Once, a letter addressed to “Prince Albert of San Francisco” was delivered to Archbishop Hannah, who forwarded it to Bender after scribbling: “Mickey, must be for you.”

His father was rabbi to Dublin’s Jewish community for 21 years and taught Catholic, Protestant and Jewish children at his Mount Street school, promoting non-sectarian harmony among “three great creeds”.

In 1882, 16 year-old Albert left for San Francisco and his uncle’s office. By 1902, he’d insured Levi Strauss jeans, 1915 World Fair, and Mayor “Sunny Jim” Rolph. By 1930 he’d become a philanthropist, but never lost his accent.
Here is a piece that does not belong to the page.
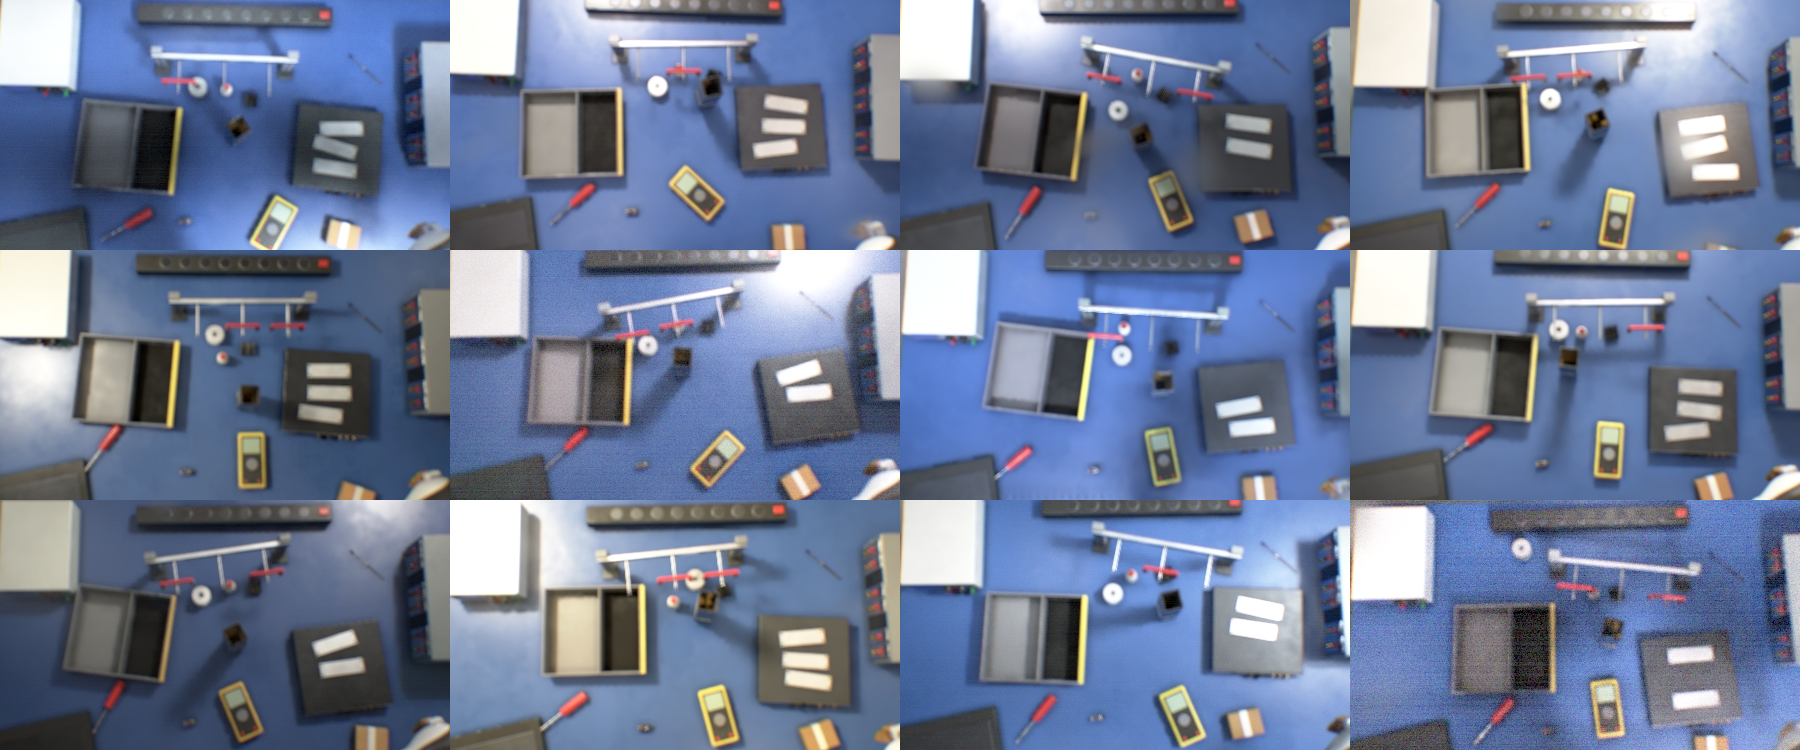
California’s most active art buyer and donor bestowed his name on collections from the National Museum’s Bender Room (honouring his mother) and San Francisco’s Museum of Modern Art.

Journalist Gerry Mullins's Dublin Nazi No. 1: The Life of Adolf Mahr elevates the tale of Bender's Kildare Street bequest into a thriller, revealing that museum director Dr Mahr headed the Irish Nazis. Throughout their correspondence, Bender remained ignorant. Afterwards he learned of a cousin in the camps.

Last shout goes to a West Corkman! Longshoreman Peter O’Driscoll guides visitors around Coit Tower, where Rivera’s disciples painted an upstairs mural long closed for controversial Depression scenes.

More surprising: the tour chief is Davy Crockett, distant descendant of his namesake.